Они слышали о торжествах в Лондоне, о новом лояльном парламенте и блистательном новом дворе. Они ждали послания, призыва приехать и разделить королевский триумф. И в ответ – ничего, ни словечка. Король не вспомнил о вдове и ее сыне.
Они передали весточку с друзьями. Даже написали письмо, на которое было отвечено молчанием. Друзья объяснили: «У короля нет лишних денег, но он может помочь иначе». Было составлено прошение к новому королю пожаловать Пенраддокам монополию на производство стеклянной посуды. «Иными словами, – растолковал опытный друг, – любой, кто захочет делать стеклянную посуду, должен будет заплатить вам за лицензию». При пустой казне это было расхожим методом вознаграждения подданных.
«Я с этим точно не справлюсь», – досадовала миссис Пенраддок, но волновалась зря: монополию ей не дали. «Я не понимаю, почему он ничего не делает!» – убивалась она.
Для юного Томаса, невзирая на все, через что он прошел, это было первым и очень важным уроком жизни: не доверяй никому, даже королю, заботиться о тебе, если не делаешь этого сам. Те, кто стоит у власти, даже помазанники-короли, использовали людей, а потом забывали о них. Такова была их сущность. Иначе быть не могло. Томас начал трудиться в поте лица.
И за последние десять лет весьма преуспел. Медленно, шаг за шагом, поместье обретало былой вид. Утраченные акры были возвращены. В двадцать семь лет Томас Пенраддок был закаленным и успешным человеком.
Сегодня он хотел кое-чего особенного. Будучи капитаном местной кавалерии, он знал, что его полковник, приятный пожилой джентльмен, намеревается вскоре выйти в отставку.

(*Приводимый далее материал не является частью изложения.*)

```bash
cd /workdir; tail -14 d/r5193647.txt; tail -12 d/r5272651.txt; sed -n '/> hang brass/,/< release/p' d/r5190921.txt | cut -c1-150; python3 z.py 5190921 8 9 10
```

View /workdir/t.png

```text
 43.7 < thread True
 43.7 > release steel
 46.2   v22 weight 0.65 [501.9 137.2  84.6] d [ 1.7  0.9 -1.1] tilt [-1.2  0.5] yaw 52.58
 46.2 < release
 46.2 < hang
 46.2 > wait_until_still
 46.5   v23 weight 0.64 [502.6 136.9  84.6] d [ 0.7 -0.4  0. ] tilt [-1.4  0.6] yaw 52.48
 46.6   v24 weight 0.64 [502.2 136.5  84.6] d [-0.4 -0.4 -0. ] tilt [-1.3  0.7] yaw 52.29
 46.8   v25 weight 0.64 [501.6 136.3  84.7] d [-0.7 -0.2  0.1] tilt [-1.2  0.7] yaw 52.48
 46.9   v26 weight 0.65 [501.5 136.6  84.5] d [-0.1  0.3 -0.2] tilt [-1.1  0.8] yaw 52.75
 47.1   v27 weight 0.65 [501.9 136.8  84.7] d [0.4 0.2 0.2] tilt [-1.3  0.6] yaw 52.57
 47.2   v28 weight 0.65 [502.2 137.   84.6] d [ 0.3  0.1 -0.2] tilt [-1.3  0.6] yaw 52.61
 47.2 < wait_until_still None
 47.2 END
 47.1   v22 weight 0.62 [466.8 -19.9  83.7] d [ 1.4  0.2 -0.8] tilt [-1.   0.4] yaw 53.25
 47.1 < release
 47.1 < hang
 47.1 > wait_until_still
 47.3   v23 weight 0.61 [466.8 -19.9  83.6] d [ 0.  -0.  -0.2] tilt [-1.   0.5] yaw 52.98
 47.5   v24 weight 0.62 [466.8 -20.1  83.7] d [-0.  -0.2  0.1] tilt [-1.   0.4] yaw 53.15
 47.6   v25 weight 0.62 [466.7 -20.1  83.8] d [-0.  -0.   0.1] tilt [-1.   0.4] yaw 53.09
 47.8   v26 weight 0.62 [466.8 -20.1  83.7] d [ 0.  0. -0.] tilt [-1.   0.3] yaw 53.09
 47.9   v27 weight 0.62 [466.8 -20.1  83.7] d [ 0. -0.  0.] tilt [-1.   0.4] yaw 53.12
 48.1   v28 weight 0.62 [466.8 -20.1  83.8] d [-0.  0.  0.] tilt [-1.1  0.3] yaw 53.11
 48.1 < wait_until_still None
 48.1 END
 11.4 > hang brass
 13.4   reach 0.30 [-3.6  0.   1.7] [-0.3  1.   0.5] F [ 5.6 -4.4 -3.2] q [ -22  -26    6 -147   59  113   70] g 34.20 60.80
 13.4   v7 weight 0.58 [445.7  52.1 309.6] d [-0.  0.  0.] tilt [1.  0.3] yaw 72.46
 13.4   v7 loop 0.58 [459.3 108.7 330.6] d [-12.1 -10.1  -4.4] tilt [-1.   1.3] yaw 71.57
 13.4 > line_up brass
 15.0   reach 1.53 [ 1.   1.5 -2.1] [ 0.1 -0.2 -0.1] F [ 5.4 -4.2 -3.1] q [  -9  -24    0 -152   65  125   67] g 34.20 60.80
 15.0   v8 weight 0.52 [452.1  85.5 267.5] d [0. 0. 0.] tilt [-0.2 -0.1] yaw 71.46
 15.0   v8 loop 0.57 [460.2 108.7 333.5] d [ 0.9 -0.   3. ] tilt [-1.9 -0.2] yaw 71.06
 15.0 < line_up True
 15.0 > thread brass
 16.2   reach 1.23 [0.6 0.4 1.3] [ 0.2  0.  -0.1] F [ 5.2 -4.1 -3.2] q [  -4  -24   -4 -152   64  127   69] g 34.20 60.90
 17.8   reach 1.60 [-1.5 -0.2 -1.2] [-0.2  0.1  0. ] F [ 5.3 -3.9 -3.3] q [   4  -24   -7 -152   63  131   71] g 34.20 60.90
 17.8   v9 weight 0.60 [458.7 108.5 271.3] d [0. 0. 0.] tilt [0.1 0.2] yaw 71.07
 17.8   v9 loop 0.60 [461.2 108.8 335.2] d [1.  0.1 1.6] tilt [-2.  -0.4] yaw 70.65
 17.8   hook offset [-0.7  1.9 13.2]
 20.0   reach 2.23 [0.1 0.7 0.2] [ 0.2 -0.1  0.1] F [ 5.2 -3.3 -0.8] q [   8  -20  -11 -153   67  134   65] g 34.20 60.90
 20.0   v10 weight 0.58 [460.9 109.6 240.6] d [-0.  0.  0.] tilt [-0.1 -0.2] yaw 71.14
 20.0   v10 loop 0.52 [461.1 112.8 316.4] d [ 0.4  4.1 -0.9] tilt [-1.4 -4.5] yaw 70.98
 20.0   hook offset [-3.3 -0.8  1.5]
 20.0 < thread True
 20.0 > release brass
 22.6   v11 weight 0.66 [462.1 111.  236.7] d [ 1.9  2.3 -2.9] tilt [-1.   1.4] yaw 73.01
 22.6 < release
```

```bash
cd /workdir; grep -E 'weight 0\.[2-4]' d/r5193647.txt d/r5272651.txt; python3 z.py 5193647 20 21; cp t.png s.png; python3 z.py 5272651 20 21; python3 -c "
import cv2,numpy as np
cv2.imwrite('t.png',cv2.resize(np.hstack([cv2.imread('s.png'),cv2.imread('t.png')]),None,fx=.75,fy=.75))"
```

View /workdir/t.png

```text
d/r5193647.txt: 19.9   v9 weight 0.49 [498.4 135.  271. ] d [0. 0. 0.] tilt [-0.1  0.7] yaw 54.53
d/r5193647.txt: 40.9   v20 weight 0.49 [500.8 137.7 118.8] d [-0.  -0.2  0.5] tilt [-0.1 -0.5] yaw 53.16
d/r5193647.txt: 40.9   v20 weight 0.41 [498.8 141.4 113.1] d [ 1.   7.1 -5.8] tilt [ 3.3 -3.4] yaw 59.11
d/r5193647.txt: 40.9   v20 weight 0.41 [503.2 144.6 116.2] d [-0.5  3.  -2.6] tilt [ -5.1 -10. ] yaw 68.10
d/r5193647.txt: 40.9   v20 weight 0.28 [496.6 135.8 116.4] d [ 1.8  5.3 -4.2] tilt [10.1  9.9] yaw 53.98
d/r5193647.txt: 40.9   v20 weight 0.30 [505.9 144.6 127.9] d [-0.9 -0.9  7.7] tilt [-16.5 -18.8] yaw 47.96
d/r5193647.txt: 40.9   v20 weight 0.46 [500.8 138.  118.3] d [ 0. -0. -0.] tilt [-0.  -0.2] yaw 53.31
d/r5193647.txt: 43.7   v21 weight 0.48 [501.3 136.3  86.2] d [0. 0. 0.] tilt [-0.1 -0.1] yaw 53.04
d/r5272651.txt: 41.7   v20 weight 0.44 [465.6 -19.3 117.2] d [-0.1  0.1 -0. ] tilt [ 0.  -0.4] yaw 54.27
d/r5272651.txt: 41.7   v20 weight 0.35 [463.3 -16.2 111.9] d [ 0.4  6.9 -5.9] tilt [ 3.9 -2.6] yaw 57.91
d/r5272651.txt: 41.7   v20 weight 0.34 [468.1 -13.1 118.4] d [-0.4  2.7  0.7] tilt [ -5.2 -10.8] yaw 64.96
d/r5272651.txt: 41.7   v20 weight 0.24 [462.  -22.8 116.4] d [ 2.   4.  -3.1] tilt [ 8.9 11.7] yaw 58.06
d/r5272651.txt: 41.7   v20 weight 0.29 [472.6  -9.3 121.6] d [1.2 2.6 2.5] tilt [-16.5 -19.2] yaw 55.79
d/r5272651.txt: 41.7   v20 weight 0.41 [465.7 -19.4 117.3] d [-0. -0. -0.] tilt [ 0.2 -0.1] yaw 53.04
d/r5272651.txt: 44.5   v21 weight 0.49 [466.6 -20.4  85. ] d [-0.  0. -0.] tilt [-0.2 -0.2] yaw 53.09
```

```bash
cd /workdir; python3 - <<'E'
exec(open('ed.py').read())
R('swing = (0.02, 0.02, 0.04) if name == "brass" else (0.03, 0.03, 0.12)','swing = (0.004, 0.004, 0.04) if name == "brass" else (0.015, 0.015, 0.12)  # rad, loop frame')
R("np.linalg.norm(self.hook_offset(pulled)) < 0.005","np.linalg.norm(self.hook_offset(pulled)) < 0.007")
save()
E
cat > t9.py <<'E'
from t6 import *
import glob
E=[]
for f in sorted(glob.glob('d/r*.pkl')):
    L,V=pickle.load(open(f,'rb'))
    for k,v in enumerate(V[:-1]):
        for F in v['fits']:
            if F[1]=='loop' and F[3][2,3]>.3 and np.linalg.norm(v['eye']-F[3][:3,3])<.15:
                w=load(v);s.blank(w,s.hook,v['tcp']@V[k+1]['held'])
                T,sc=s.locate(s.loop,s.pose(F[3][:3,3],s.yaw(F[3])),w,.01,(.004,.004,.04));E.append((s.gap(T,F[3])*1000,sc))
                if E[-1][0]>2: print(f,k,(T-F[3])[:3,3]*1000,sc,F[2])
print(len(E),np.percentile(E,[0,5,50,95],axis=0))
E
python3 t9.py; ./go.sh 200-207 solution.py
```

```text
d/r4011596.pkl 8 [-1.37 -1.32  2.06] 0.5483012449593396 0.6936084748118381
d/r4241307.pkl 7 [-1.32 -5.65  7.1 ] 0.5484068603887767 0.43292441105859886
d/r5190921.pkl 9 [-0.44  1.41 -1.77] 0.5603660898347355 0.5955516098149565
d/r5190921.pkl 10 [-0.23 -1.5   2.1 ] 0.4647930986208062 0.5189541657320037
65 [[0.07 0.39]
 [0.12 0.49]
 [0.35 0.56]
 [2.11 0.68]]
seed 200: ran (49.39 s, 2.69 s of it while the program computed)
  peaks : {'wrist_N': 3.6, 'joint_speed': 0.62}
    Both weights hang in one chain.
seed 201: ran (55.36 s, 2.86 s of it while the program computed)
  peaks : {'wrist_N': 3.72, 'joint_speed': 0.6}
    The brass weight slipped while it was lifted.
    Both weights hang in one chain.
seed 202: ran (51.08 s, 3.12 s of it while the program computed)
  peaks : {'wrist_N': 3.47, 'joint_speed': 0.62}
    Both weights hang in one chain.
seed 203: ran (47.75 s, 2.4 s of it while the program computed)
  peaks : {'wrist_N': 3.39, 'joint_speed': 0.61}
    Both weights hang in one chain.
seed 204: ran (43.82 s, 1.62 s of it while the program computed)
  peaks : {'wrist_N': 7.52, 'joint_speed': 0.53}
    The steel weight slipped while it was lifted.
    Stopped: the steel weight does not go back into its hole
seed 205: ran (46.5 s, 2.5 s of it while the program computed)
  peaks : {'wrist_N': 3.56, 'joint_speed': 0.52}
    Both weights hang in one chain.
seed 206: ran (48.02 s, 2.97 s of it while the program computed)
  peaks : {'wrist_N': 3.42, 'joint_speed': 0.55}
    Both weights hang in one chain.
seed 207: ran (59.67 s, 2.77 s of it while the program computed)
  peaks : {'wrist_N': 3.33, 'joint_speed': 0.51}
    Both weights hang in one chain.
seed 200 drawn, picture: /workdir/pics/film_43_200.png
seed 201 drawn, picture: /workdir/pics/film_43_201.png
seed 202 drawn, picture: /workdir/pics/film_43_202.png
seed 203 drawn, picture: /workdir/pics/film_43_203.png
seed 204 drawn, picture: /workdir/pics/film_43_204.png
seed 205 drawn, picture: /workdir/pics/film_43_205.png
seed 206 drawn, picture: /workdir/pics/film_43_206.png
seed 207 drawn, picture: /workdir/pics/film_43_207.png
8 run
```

Томас дал понять, что хотел бы получить это звание, однако были и другие мужи постарше, которые могли вполне оправданно рассчитывать получить его раньше Томаса. Однако Томас был настроен решительно. Дело было не в прибыли: если на то пошло, чин полковника стоил денег. Дело было в чести семьи: в тот день, когда он получит звание, в Комптон-Чемберлене снова появится полковник Пенраддок.
«Назначает лорд-наместник графства, – объяснил он родственникам. – Но если король скажет, что желает меня, то я, разумеется, получу место». Поразмыслив над семейными невзгодами и тем фактом, что королю это не будет стоить ничего, Томас Пенраддок решил, что это меньшее, что может сделать монарх. Тем не менее он, готовясь впервые с ним встретиться, испытывал неуверенность и не знал, как будет принят.
Не узнать короля было нельзя: большой смуглый мужчина в окружении женщин. Подъехав, Томас учтиво снял шляпу, и удостоился в ответ кивка. Он увидел Говарда, которого знал, и потому догадался, что королю уже сказано, кто он такой, всмотрелся в его лицо, ища признаки узнавания – быть может, приветственную улыбку в адрес лояльной семьи. Но обнаружил нечто другое. Ошибки быть не могло. Король Карл выглядел смущенным.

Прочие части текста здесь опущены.